I’ve had lots of screen-free time before, when camping or travelling, and of course, for the decade or so of my life when the only screen was a black and white tv tucked in a dank basement.
With *everything* going on and the end of my online coursework for now, I decided to have a screen-free weekend at home. Just me, cats, books, pens, notebooks, crossword puzzles and the outdoors. I told a few key people I’d be off-grid, set my phone on Do Not Disturb at 5 on Friday, and tucked my laptop away. It was a great experience – highly recommend – but it didn’t go as planned.
My Journal
Hour one: My fingers are already covered in fountain pen ink. Life couldn’t be more perfect.
Hour two (actually, first 15 minutes, just lived in denial a bit longer): I can’t wait to tweet about this. I’ll take a picture of … oh. Can’t take pictures.

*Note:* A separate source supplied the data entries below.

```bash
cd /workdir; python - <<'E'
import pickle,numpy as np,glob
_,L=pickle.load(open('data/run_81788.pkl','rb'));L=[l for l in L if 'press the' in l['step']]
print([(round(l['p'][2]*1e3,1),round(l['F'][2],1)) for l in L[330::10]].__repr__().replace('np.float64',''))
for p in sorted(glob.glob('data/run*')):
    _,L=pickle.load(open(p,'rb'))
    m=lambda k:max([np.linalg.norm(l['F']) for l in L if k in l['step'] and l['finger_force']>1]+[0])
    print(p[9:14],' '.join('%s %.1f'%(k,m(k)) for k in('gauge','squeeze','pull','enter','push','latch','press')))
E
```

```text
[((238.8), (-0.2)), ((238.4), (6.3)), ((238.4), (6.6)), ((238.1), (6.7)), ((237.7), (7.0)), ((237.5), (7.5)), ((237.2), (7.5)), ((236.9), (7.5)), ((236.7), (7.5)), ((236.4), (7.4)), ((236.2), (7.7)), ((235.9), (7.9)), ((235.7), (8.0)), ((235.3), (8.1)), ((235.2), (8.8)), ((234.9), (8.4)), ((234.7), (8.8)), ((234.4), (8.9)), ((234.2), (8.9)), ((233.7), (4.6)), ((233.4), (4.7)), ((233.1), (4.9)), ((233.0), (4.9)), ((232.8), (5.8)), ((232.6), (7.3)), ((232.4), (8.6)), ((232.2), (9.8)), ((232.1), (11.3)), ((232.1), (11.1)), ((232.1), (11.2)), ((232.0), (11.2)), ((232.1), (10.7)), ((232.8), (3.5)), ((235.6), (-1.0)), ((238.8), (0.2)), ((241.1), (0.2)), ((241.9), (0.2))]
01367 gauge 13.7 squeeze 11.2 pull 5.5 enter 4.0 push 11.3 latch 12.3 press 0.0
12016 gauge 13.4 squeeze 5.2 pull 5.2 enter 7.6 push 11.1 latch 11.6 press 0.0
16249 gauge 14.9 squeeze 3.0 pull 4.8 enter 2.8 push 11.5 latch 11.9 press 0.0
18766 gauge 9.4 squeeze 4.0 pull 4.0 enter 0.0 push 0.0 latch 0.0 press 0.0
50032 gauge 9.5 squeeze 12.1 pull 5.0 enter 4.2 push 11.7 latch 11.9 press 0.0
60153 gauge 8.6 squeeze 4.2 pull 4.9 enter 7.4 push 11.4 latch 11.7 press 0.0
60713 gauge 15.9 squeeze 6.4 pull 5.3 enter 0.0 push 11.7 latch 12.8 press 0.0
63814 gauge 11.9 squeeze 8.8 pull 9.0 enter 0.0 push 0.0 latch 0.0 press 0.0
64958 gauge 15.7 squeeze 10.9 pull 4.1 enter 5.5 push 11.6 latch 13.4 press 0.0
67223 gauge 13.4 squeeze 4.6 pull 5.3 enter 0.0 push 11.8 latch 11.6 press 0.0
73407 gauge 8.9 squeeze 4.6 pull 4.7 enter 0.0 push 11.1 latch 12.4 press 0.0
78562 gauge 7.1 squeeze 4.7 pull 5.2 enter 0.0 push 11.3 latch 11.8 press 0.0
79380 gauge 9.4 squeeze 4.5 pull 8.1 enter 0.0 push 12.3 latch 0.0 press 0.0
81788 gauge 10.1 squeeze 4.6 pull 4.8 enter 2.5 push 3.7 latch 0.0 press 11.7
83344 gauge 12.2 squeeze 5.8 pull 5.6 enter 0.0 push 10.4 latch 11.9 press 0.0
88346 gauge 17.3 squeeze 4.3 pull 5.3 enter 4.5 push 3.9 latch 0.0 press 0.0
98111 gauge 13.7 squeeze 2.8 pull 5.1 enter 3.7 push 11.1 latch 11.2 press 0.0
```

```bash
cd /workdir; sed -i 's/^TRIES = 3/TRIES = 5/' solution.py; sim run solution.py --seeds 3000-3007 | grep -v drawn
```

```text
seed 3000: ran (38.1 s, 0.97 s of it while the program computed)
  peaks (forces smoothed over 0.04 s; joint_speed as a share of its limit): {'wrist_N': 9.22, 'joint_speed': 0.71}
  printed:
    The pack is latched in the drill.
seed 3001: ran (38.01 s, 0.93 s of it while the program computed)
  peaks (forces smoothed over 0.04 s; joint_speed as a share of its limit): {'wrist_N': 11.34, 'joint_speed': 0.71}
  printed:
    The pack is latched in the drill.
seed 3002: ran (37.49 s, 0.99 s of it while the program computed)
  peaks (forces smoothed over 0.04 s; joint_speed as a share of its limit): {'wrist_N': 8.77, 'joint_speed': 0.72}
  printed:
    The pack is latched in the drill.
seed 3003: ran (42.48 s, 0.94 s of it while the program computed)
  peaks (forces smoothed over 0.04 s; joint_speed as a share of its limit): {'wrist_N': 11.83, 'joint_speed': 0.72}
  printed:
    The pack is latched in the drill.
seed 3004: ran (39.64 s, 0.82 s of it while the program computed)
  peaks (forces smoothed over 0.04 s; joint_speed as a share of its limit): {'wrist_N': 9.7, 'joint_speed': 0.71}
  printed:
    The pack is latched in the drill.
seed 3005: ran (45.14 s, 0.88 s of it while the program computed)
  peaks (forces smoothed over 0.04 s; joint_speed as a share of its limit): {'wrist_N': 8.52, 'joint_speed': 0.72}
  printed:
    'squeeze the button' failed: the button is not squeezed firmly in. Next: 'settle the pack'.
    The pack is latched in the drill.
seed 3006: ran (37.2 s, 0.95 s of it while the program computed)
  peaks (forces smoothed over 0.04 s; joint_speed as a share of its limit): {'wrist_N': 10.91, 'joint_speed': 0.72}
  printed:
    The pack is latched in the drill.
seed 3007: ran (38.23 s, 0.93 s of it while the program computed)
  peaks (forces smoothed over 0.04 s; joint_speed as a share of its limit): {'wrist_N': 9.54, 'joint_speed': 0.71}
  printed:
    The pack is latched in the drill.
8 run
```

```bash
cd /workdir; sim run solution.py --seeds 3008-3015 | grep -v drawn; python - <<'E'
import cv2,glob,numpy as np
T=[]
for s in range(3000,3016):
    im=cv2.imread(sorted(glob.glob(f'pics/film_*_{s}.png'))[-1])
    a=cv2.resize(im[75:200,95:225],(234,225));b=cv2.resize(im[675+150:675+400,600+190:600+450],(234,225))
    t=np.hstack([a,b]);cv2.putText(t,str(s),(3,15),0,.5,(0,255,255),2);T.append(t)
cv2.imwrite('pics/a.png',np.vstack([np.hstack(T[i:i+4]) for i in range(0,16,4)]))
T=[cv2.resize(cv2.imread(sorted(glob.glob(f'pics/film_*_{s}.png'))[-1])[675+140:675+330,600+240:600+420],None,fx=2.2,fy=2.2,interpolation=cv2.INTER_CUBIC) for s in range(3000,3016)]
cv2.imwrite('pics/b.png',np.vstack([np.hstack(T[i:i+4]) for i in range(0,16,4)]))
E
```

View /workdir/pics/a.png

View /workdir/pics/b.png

Hour two (for real): WAIT! It’s not really offline if I’m thinking about what I’m going to post online.
No more journal.
Well, lots more journal, but the kind where I’m writing to sort out my thoughts and feelings (or to enjoy a new ink), not crafting potential social media posts.
Lessons Learned
The funniest lesson was that I have no way of knowing the weather forecast without a screen and that my ability to read the clouds and wind is, um, less reliable than I’d imagined. Laughing out loud is good for the soul though, so every time the snowflakes hit my sunglasses and bare ankles, my soul (and the occasional dog walker) got a treat.
Sleep
It came as a great surprise that I could fall asleep – and wake up! – without playing spider solitaire or boggle on my phone for an hour. I turned out the light, got comfortable, and boom, eight hours of the good stuff. I do usually sleep alright, but without the game playing my eight hours started and ended earlier, so there I was, up and raring to go at 5:30 a.m. (Truth is, it was before 5 a.m., I’m just embarrassed about how early I go to bed.)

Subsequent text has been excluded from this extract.